There you go. The money has got to come from somewhere and the development and construction costs per attraction are very high. Meanwhile, the public's shortened attention span means that the $400M investment last year is going to be old news by the end of next year. Basically, we are doing it to ourselves in a way. Same thing happened in the kayak industry. We all wanted the hottest, newest design so the companies couldn't make back their investment in the mold by pricing the boats at $600. Now we pay $995-$1095 for a new whitewater boat. Who's to blame for raising the price? We are. Now imagine Disney putting in a $300-400M attraction every year. How are they going to make back their money at $43 a head?

Again, another stream of conciousness brought to you by the fine folks at: TiggersTheMan1
 
The more I think about it, the more I think he's probably right.
JEFF!!! Hey, buddy! Is everything alright? Where does it hurt? How many fingers am I holding up?

(Can we get a stretcher over here please!!!!!)

I think you'll be OK. Just need a little time on the sidelines. E-mail me your address and I'll send over a copy of "The Quotable Walt Disney". Take two pages and call me in the morning.

Scoop!!

What have you done!? Are you proud of yourself? You sound EXACTLY like the detractors that told Walt that Disneyland would make a dime. Hmmmm. I think one of the major naysayers was his own nephew. One Roy Jr. You'd think the naysayers would have learned by now.

Walt Disney:
Give the people everything you can give them. Disneyland is a work of love. We didn't go into Disneyland just with the idea of making money.
 
I have a semi Rhetorical question I'd like to ask.

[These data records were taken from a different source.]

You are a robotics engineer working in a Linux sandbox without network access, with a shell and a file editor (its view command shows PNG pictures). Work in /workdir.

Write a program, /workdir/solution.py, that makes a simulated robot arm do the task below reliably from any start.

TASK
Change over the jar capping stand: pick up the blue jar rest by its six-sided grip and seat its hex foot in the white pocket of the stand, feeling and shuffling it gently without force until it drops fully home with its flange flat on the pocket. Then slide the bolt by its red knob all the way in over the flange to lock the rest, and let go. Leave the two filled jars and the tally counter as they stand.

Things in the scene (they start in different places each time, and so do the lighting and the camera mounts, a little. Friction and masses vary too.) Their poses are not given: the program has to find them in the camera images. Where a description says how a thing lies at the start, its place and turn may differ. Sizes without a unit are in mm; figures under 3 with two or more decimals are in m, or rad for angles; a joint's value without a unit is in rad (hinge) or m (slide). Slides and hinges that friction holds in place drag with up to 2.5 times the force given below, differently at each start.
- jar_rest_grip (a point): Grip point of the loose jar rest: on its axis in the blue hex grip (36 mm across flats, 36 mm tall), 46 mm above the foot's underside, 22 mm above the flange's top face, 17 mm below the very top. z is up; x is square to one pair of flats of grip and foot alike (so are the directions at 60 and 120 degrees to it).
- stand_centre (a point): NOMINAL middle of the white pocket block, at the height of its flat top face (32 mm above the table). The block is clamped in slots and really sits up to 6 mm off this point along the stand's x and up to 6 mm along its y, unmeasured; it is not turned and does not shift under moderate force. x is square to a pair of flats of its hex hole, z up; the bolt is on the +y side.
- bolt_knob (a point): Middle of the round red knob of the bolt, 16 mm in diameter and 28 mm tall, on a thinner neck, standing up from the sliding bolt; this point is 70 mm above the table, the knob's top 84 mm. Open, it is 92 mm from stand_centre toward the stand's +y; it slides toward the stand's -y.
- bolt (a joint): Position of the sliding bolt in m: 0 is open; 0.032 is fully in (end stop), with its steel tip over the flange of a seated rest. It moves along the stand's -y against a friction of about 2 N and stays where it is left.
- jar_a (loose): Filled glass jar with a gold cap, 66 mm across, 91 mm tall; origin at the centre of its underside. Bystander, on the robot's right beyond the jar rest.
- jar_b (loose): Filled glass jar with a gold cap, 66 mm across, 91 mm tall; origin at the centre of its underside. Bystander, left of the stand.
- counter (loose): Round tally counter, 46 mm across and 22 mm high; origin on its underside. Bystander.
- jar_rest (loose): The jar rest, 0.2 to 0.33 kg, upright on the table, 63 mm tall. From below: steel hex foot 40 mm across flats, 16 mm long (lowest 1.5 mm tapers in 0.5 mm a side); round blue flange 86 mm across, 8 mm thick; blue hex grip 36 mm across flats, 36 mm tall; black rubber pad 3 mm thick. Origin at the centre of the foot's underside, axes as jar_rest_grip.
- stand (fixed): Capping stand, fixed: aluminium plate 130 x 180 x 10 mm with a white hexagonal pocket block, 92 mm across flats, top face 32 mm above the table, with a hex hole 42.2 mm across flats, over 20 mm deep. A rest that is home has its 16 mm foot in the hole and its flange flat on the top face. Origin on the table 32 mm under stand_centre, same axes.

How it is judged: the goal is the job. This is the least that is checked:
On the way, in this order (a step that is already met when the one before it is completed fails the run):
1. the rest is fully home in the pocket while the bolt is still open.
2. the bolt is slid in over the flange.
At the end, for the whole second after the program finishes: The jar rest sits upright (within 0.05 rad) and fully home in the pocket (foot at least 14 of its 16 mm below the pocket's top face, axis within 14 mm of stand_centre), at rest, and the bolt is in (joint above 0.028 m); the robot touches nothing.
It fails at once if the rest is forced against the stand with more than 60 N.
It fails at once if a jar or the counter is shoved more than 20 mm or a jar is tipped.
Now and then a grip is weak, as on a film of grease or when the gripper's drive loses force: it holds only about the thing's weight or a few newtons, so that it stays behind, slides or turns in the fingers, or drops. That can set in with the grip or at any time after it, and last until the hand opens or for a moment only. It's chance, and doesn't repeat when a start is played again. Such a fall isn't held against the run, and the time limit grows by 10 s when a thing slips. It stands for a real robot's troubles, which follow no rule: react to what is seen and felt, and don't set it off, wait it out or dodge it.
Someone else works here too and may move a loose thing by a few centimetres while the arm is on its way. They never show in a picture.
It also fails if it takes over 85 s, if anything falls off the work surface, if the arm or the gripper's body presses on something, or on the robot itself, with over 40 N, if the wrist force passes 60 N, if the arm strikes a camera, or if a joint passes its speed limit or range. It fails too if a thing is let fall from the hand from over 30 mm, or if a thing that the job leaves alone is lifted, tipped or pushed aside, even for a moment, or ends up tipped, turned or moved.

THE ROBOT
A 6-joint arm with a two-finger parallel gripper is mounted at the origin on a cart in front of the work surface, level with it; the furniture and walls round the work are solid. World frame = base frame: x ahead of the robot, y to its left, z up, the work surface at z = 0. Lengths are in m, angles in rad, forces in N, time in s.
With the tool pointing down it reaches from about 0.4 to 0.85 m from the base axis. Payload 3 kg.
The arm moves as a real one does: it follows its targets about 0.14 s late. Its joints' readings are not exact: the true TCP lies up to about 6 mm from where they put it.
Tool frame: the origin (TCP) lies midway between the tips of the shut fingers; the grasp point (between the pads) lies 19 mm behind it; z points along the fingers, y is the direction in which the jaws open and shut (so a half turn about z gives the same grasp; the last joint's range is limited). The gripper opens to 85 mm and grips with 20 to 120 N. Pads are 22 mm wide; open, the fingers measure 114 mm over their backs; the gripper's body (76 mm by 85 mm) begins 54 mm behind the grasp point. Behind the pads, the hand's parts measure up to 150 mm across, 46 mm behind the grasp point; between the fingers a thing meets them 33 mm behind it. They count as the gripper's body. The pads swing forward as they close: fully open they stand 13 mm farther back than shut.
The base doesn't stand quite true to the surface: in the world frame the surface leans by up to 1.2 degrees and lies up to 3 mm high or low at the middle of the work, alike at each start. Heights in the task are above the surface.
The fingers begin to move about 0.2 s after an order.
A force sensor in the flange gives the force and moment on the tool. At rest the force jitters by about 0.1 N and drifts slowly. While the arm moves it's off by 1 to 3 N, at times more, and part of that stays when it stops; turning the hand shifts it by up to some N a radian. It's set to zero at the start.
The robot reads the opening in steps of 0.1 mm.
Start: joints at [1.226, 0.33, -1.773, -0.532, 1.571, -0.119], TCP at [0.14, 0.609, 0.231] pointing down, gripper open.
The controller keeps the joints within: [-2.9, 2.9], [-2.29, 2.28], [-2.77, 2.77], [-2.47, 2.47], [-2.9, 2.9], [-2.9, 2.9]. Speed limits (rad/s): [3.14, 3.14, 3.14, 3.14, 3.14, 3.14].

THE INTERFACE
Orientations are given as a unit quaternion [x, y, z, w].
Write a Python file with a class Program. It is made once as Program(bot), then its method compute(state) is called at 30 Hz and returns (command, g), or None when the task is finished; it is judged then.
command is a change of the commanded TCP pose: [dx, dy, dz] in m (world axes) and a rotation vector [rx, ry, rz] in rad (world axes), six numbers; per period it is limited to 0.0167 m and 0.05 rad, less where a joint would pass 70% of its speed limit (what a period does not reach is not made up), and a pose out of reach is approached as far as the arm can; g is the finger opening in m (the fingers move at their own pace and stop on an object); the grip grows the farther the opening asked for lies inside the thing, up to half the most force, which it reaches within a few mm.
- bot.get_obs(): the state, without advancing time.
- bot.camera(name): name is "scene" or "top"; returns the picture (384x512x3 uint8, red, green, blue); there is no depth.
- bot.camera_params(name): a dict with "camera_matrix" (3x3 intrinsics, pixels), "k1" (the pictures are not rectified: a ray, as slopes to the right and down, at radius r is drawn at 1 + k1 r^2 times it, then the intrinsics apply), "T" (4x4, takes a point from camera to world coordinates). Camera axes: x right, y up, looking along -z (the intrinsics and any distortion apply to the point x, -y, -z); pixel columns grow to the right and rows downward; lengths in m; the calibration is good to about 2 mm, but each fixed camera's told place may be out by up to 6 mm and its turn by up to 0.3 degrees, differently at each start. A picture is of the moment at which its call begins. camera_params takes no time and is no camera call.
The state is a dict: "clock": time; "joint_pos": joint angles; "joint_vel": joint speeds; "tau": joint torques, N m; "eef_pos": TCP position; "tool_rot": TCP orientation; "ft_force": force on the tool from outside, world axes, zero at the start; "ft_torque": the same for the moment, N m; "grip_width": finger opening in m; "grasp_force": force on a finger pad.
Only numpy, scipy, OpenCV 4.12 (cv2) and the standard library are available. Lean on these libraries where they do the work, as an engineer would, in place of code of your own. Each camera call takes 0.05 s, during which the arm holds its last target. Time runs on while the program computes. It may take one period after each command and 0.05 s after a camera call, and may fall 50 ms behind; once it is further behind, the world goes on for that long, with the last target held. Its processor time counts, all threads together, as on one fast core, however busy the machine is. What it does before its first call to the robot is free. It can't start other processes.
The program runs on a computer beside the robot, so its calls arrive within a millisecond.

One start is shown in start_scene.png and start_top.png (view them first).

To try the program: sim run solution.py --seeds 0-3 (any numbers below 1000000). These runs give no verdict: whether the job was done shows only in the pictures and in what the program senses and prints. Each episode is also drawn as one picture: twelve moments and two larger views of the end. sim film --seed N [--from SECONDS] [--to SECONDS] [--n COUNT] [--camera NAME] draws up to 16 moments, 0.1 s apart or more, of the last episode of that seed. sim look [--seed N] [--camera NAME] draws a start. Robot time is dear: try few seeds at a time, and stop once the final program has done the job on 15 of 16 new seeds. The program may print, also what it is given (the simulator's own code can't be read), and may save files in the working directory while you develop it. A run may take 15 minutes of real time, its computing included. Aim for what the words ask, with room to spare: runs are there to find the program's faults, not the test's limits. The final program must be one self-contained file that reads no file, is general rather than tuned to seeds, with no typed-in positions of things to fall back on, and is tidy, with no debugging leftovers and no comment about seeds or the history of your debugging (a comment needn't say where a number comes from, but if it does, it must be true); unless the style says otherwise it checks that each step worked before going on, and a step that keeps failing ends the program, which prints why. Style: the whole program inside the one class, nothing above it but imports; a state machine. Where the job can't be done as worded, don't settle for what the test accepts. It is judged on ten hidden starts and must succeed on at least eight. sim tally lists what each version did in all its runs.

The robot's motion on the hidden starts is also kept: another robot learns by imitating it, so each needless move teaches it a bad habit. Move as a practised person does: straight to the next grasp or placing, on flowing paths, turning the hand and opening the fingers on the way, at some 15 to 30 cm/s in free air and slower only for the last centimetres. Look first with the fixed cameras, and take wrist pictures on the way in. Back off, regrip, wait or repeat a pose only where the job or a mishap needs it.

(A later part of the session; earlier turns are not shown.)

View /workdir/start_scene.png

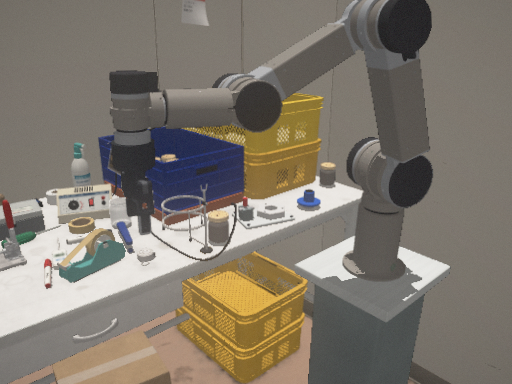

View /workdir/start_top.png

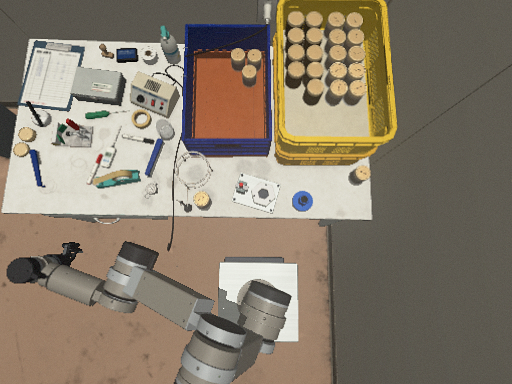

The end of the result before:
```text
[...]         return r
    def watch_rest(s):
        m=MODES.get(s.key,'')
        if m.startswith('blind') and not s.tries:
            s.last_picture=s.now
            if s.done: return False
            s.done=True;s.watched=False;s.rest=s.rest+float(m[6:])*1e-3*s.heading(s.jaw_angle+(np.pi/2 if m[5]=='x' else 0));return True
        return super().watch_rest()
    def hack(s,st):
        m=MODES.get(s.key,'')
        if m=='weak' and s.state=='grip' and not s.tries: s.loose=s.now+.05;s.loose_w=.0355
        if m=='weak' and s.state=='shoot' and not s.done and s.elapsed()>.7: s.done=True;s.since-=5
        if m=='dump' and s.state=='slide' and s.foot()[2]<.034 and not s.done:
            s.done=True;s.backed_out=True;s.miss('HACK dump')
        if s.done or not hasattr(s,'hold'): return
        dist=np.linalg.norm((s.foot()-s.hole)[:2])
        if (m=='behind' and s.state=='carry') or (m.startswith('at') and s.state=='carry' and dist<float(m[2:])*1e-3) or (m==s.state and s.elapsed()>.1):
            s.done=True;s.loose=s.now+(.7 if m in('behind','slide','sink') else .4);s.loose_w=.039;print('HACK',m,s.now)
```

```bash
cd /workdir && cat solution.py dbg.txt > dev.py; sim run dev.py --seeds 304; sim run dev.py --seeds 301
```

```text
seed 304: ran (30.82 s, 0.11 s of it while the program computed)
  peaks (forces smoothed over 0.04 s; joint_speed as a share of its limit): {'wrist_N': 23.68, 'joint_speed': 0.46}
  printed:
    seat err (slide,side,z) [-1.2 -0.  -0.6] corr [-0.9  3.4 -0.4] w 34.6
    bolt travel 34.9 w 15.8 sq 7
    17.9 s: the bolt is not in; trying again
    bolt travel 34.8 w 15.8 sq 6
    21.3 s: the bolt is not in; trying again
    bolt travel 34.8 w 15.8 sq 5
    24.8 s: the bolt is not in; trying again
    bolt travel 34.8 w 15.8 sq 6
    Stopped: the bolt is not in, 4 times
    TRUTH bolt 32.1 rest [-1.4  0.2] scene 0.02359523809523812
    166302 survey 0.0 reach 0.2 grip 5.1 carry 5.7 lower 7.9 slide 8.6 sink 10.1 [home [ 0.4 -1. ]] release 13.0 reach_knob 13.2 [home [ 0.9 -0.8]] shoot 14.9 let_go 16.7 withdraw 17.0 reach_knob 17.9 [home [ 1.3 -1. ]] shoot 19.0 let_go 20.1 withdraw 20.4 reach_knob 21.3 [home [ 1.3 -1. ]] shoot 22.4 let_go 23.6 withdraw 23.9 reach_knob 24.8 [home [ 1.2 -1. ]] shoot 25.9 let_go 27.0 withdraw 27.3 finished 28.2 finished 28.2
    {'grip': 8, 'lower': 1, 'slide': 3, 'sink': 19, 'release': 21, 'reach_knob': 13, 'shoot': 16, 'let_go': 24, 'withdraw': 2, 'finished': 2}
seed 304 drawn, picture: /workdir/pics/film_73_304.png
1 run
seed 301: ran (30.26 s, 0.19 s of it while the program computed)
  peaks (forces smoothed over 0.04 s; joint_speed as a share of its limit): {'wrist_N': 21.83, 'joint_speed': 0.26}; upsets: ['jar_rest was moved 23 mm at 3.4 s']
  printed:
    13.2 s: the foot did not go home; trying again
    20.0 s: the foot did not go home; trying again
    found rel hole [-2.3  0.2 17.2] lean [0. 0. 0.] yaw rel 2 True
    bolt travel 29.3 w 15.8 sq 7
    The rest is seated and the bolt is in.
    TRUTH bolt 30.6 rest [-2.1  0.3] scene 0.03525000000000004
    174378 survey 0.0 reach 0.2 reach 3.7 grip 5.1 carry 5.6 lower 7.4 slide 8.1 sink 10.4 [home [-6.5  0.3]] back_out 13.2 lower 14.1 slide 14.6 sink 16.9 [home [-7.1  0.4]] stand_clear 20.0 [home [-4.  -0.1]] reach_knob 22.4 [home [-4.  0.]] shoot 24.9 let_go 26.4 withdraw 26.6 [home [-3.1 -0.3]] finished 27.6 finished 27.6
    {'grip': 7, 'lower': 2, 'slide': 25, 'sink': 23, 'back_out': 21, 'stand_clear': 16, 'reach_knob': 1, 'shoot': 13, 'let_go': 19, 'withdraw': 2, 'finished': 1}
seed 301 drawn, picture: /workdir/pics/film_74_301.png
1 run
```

Scoop has suggested that, given the vast changes in the way the economy runs from the 50s-60s and possibly even the seventies, Disney CANNOT successfully fund the parks at a Walt like level, AND make money. Or more to the point, the owners of Disney won't let them try.
Part of this is, because of Pre-Eisner Failures and part of it is due to the Wells salvation. I have been hinting that without wells, the Owners, the Institutional Shareholders have not been headed off at the past, AND Eisner has been bombarded by failures and misfortunes caused in part by his own arrogance.


So then, We come to Jeffs lament, its too late for Disney.


What I want to know is, Is it too late, and if not, what is the solution.

I personally don't think there's no light at the end of the tunnel. There are plenty of companies such as (I Think AV mentioned this) MGM which are very focused. The key to Disney's success has to be a focus on quality, and I would suggest they need to start with Filmed Entertainment (live action and Animated) THere is nothing that prevents Disney from succeeding here if they have the will to try. They can coast the Theme Parks on good will long enough to get some quality product out the door. If they have to sell Cap Cities (I wish they didn't) or other divisions, then so be it. Do what you do, and do it well. The only trick will be keeping the Investors off your back. If Mike came out today and announced that they were dumping ABC, (Keep ESPN and most cable properties) maybe transfering part onwership of the Disney store etc. and focusing on their key compitency of family entertainment, We at the DIS would let up a cheer while Wall street toook them to a Dark Alley.


So, the solution to me is to find a way to avoid that alley.
 
OK!! I'm back in a more serious tone. (Sorry, yesterday's graduation got me a little frivolous, I guess.) Sorry.

I don't want to make this mundane but a ton of differences exist...leveraging, junk bonds, commodity financing, etc. all mundane to the general public but very different
Yes those are differences. But they don't enter our picture at all.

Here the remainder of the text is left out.